Question

The standard enthalpy of formation of$N{{H}_{3}}$ is -46.0$kJmo{{l}^{-1}}$ . If the enthalpy of formation of ${{H}_{2}}$ from its atoms is -436$kJ mol{{l}^{-1}}$ and that of \[{{N}_{2}}\] is -712$kJmo{{l}^{-1}}$ , the average bond enthalpy of N-H bond in $N{{H}_{3}}$ is:
A. -964$kJmo{{l}^{-1}}$
B. +352$kJmo{{l}^{-1}}$
C. +1056$kJmo{{l}^{-1}}$
D. -1102$kJmo{{l}^{-1}}$

Answer 1

Hint: The enthalpy for the formation of any compound is a relative value and it is measured by measuring the sums of all the bond energies of the reactants and products separately and then subtracting the bond energies of the products from the reactants.

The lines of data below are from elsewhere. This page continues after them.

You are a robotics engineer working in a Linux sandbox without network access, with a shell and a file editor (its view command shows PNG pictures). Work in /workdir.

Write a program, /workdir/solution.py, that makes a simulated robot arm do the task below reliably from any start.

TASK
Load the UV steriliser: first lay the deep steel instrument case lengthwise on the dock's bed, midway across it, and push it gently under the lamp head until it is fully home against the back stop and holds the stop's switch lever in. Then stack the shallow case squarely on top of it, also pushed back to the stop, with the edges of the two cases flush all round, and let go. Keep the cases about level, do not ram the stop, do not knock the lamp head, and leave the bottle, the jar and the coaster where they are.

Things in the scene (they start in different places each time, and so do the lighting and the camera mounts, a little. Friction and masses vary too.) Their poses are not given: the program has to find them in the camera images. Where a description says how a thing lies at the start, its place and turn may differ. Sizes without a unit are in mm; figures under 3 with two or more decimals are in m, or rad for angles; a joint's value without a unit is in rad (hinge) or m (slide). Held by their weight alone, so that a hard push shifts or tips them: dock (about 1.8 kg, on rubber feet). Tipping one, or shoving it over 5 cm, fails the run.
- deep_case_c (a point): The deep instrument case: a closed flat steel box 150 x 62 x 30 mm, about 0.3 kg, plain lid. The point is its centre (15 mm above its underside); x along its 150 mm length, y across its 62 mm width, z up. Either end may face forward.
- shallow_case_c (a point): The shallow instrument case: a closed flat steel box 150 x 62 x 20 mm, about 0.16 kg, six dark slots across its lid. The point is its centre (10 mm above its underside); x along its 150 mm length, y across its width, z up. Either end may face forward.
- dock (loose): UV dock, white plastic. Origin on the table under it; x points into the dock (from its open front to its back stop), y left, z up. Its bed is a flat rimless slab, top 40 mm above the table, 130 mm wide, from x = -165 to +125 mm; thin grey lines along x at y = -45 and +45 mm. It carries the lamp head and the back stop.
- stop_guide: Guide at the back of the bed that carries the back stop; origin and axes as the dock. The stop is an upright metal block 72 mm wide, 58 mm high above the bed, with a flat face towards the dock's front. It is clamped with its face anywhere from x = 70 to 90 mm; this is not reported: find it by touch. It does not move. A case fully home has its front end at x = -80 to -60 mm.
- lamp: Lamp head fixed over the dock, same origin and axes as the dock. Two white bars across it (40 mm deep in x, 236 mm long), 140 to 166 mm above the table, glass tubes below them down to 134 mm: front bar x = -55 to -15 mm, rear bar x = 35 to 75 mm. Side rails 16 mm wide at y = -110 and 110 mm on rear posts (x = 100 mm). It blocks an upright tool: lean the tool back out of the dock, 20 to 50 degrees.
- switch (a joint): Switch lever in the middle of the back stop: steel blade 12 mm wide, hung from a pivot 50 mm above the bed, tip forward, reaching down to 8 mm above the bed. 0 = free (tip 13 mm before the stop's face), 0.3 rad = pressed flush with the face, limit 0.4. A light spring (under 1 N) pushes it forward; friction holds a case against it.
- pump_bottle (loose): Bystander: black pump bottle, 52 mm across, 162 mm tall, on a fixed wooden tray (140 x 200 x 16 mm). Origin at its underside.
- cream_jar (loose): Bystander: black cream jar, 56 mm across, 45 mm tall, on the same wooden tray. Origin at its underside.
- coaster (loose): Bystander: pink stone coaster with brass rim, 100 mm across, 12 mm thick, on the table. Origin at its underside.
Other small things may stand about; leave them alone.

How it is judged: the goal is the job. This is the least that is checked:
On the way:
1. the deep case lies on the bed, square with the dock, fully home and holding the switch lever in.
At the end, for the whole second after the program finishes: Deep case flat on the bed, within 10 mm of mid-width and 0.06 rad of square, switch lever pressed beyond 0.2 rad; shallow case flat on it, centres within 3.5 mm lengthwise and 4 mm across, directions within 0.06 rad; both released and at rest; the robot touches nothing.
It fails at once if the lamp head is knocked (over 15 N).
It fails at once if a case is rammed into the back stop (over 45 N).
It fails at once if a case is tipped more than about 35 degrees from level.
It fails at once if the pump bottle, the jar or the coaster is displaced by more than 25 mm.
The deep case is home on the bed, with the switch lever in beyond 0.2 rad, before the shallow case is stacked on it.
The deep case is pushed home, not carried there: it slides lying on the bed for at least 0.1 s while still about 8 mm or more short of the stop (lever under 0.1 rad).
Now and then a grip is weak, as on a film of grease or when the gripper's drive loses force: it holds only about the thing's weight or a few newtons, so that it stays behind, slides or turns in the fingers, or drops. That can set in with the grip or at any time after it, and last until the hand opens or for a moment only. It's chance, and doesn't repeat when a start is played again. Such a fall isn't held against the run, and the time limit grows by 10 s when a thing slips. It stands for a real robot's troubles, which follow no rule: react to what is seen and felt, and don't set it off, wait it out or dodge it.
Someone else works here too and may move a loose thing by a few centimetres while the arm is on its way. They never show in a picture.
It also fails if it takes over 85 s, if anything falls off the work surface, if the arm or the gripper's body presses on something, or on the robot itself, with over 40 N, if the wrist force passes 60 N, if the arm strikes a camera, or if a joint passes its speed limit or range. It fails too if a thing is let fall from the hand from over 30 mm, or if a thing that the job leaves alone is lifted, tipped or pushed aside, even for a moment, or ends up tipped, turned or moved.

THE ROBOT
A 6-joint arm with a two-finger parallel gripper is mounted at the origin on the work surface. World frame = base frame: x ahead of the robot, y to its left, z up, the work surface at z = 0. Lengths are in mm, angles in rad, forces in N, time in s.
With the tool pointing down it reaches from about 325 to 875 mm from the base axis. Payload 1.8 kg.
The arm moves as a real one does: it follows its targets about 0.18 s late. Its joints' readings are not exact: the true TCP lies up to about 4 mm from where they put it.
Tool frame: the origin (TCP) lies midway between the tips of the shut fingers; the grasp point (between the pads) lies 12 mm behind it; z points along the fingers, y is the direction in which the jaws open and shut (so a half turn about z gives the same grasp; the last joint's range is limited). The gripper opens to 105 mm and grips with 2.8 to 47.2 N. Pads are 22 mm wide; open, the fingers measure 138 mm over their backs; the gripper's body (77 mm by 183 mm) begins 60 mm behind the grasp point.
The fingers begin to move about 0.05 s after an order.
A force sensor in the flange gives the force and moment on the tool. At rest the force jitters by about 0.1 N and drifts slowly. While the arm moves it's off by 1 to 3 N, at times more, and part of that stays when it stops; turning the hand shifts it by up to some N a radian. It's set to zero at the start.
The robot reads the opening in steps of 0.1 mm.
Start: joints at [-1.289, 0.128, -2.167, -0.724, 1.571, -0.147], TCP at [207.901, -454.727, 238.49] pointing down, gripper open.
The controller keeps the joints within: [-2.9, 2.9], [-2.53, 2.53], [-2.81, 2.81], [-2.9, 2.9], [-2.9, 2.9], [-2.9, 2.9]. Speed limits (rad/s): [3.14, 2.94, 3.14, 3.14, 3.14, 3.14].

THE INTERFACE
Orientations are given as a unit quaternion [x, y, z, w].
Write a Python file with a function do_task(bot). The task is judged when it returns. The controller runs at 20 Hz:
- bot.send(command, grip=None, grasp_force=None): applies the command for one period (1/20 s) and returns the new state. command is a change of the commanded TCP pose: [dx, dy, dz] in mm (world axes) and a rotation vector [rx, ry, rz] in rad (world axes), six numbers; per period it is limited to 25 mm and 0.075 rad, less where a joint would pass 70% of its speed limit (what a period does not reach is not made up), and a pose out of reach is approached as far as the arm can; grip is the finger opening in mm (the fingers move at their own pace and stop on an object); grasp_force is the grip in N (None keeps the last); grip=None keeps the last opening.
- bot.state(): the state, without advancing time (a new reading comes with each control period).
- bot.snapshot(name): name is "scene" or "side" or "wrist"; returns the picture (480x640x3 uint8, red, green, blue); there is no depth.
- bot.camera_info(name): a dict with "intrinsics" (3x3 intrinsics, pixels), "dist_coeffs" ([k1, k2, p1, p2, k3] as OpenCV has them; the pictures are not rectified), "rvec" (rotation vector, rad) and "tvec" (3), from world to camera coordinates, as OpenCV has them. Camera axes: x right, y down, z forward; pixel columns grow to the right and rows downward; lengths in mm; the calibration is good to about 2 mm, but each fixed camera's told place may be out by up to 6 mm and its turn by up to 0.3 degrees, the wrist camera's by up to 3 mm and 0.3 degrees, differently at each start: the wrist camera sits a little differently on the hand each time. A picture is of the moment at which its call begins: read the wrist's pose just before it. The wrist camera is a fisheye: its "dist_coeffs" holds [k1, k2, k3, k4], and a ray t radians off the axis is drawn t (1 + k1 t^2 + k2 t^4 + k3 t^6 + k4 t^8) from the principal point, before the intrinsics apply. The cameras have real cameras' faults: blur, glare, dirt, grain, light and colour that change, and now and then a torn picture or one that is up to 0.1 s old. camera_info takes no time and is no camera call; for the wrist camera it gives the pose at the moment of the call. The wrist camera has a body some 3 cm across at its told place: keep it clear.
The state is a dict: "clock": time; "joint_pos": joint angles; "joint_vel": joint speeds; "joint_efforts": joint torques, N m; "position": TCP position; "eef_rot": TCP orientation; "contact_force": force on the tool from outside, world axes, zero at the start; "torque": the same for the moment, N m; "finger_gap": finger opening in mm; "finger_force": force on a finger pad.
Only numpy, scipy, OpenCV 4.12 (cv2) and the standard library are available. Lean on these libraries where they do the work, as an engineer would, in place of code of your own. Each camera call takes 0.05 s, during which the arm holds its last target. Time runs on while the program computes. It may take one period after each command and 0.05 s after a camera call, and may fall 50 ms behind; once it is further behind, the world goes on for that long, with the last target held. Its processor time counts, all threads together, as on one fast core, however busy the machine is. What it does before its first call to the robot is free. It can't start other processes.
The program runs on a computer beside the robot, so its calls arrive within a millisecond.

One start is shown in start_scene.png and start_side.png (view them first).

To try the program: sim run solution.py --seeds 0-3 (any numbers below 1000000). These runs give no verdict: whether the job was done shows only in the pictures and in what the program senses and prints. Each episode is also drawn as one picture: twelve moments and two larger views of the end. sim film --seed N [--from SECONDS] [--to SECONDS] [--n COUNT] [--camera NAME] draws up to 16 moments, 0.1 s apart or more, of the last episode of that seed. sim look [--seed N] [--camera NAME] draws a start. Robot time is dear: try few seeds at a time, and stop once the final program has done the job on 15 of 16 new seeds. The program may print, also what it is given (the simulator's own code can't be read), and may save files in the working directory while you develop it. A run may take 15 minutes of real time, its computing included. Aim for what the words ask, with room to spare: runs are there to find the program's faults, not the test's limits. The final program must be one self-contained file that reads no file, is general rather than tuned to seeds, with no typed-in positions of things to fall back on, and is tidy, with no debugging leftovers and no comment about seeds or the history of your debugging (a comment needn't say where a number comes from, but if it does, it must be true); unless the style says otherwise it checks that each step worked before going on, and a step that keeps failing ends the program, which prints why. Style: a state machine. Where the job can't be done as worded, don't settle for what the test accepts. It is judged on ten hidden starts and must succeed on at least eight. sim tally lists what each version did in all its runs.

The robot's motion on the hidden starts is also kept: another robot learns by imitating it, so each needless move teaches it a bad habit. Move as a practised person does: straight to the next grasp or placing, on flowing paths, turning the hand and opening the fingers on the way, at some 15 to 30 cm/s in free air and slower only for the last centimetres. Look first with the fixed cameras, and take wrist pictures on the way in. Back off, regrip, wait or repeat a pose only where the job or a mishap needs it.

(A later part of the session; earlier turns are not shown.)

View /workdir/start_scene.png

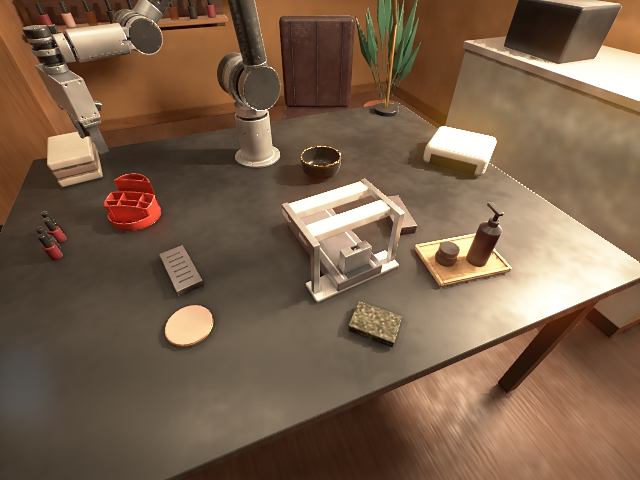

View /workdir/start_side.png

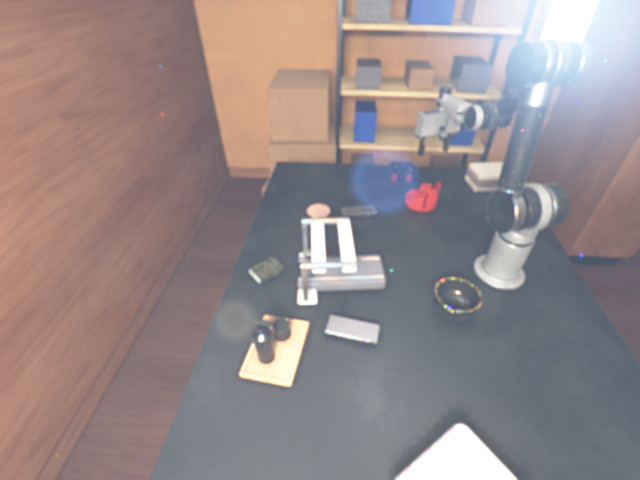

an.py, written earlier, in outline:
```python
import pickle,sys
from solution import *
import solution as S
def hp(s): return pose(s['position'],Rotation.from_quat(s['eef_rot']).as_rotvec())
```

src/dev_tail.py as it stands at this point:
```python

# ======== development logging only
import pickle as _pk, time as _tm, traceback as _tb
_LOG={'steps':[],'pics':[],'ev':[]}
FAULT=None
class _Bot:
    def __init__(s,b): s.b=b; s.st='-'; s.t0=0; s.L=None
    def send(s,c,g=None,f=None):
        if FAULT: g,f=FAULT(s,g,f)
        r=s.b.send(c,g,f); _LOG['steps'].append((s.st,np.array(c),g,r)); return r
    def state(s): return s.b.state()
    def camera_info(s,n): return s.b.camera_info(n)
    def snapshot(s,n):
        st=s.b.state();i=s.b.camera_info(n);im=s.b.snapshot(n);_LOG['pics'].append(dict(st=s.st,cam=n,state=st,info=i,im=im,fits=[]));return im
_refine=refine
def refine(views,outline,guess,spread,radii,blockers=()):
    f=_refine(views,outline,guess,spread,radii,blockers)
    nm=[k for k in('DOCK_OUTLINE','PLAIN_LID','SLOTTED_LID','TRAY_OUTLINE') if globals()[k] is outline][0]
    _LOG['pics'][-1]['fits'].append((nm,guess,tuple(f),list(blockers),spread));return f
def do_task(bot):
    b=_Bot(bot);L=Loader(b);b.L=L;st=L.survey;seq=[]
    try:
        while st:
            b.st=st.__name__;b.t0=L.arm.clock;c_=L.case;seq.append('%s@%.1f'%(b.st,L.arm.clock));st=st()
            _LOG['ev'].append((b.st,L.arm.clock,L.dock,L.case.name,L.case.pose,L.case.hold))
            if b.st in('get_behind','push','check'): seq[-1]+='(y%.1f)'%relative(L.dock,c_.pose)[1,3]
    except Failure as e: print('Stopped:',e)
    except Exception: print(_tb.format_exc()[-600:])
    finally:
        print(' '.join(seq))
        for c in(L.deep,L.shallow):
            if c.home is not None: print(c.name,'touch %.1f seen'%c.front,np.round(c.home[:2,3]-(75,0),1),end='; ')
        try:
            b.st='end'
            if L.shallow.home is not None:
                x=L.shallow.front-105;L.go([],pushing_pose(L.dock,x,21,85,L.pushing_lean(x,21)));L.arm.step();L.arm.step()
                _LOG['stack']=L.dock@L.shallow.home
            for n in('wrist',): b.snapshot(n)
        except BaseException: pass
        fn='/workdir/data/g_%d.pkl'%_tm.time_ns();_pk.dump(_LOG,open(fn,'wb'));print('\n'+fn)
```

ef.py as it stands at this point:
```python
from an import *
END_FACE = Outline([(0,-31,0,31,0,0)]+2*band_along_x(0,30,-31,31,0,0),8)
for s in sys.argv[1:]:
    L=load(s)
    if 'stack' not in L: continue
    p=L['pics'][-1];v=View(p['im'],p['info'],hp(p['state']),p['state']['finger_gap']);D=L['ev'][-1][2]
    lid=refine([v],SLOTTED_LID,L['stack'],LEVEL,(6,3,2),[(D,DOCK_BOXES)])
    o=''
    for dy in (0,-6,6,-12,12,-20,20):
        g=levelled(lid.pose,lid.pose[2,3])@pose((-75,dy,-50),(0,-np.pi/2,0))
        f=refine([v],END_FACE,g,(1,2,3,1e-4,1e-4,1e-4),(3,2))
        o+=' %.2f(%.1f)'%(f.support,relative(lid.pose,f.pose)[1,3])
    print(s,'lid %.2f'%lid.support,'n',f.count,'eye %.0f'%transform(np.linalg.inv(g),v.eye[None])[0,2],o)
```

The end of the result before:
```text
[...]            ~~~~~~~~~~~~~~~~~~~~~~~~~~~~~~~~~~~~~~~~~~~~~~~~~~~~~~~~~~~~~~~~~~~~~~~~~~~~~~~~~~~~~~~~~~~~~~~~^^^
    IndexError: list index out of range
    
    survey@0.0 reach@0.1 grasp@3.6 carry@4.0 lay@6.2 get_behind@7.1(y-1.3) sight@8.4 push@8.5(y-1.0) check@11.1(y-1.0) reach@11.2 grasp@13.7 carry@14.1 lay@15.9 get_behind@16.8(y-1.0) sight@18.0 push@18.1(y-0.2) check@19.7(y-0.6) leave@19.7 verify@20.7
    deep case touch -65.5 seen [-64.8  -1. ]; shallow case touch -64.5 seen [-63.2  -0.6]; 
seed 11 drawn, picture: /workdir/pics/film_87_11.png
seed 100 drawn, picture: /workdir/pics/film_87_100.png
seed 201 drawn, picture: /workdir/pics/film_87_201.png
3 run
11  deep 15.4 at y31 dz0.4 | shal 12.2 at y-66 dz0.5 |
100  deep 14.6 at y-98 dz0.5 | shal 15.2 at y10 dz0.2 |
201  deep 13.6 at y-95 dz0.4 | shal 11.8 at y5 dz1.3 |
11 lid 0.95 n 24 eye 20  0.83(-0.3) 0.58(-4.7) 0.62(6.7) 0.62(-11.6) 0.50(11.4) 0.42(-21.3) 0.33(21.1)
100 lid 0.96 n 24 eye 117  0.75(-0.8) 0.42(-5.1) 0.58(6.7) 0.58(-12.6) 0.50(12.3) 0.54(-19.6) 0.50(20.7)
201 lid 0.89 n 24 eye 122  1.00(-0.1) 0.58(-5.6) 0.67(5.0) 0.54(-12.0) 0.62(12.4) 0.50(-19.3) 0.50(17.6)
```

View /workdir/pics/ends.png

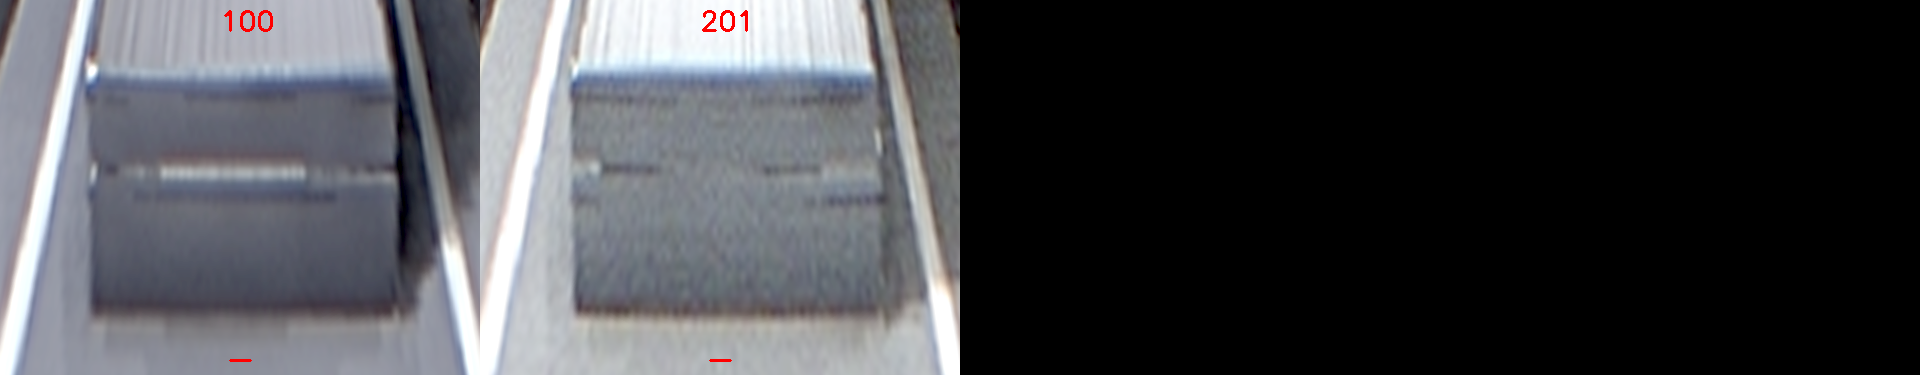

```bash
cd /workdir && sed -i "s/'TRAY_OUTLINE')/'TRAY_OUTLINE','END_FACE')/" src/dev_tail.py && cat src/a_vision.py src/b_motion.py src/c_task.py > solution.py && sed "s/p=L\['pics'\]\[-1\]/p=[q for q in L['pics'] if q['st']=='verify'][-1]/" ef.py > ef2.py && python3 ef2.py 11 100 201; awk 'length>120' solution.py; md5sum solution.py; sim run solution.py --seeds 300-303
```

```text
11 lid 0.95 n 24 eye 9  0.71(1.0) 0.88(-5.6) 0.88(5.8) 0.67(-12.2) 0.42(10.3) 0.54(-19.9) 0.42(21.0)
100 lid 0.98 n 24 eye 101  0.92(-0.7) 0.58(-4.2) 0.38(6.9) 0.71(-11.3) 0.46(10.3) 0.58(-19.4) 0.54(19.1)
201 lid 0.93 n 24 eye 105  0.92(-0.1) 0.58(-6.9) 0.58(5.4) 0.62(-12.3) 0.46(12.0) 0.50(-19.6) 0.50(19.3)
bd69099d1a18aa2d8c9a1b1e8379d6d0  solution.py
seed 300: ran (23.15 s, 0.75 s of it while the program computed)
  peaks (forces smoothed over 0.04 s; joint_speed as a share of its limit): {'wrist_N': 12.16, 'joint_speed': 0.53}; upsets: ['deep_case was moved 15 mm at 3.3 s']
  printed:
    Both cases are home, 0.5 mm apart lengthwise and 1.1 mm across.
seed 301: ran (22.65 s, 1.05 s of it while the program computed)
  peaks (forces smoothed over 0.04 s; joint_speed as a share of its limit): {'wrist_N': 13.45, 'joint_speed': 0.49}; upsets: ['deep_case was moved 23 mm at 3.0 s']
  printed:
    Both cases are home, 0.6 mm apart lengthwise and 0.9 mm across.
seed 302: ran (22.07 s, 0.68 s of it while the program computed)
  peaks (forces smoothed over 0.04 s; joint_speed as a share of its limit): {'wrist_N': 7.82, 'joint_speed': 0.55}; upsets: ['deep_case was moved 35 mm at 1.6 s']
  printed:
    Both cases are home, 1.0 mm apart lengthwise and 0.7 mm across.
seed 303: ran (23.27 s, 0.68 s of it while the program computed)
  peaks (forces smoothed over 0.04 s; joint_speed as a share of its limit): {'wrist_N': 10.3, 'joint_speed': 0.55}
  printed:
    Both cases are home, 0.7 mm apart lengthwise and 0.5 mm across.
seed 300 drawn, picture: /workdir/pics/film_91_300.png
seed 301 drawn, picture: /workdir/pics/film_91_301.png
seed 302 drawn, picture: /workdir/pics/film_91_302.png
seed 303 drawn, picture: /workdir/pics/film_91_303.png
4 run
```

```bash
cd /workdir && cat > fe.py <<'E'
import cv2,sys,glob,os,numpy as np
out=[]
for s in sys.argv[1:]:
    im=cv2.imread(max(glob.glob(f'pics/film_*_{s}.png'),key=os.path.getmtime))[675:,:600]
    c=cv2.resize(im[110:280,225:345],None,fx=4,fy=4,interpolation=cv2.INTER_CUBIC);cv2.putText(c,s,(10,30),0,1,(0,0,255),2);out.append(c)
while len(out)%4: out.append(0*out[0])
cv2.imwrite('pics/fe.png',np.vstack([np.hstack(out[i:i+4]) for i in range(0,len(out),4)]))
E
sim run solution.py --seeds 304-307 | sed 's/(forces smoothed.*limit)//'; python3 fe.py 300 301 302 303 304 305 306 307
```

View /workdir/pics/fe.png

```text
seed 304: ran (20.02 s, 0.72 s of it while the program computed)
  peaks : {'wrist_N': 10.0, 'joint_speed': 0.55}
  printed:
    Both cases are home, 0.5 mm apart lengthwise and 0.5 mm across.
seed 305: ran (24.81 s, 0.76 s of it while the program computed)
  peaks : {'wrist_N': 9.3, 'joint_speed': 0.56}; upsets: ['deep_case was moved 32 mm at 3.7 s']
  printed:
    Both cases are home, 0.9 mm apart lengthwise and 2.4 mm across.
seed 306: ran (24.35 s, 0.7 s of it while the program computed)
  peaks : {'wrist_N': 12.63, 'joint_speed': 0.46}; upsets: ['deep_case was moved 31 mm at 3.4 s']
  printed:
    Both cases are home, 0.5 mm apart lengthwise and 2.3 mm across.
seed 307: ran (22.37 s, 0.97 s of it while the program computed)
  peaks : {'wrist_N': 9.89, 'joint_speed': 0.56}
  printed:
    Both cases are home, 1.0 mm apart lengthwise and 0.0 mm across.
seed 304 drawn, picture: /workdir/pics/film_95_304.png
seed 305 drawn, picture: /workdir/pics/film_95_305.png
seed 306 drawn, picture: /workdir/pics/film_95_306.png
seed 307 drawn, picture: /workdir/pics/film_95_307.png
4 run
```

Complete step by step solution:
-The formation of any compound from the pure elements is possible only when the energy is released during that process. It means that the process should be exothermic for it to go in a forward direction.
-To form a bond with a new atom or molecule, the original bonds are broken which require energy to do so and the new bonds are made which release the energy. The energy released in making new bonds should exceed that in breaking old bonds.
-Thus we see that a single step of any reaction can be both exothermic and endothermic but the complete process needs to be exothermic so that the compound formed remains stable.
-The amount of energy that is lost or gained during the formation of any compound is represented as a change in the enthalpy. The reaction is favourable when the enthalpy of the reactants is more than that of the products.
-This means that the change in enthalpy should be negative in order to make the reaction exothermic and should be positive in order to make the reaction endothermic.
-Enthalpy is found by the knowledge of the bond energies of the molecules. If we are to find the enthalpy of $N{{H}_{3}}$ we need to know the bond energies of both nitrogen and hydrogen molecules and also the bond energy between N-H bonds.
-The formula for the change in the enthalpy of a reaction can be shown as
\[\Delta H=\sum{B{{E}_{reactants}}-\sum{B{{E}_{products}}}}\]
-In the question, we are given the standard enthalpy of formation of$N{{H}_{3}}$ to be -46.0$kJmo{{l}^{-1}}$. Also, the enthalpy of formation of ${{H}_{2}}$ from its atoms is -436$kJ mol{{l}^{-1}}$ and that of \[{{N}_{2}}\] is -712$kJmo{{l}^{-1}}$. We have to find the bond enthalpy of the N-H bond which occurs in the product.
-The reaction of nitrogen and hydrogen to form ammonia can be shown as
\[{{N}_{2}}+3{{H}_{2}}\to 2N{{H}_{3}}\]
-We see that nitrogen is simply broken down into 2 N atoms which are needed in the product formation. So 1 mole nitrogen is completely needed. 1 mole of hydrogen releases 2 hydrogen atoms. The bond energy for that is given. If we need only 1 atom, the bond energy will be half of it. Here we need 3 atoms. So the bond energy required for that will be $\dfrac{3}{2}xB{{E}_{{{H}_{2}}}}$
-Thus putting all the values in the formula for change in enthalpy, we get
$-46=712+\dfrac{3}{2}x\left( 436 \right)-B{{E}_{product}}$
The bond energy of the product is nothing but three times the average bond enthalpy of N-H bond in $N{{H}_{3}}$ as there are 3 such bonds in ammonia. It can be shown as
$-46=712+\dfrac{3}{2}x\left( 436 \right)-3x$
-Solving this we get the value of x to be +352. The negative values of the bond energies has been removed as they are the bond energies of formation of hydrogen and nitrogen. These bonds are to be broken and so they are taken as negative of the formation energy values.

Therefore the correct option is B.

Note: The standard enthalpy of formation of a pure element which occurs naturally in its original form is considered to be zero. This is the reference value. Enthalpy for any other compound is measured from this value itself. For any compound formation, energy is released and so the enthalpy can never be zero for any compound.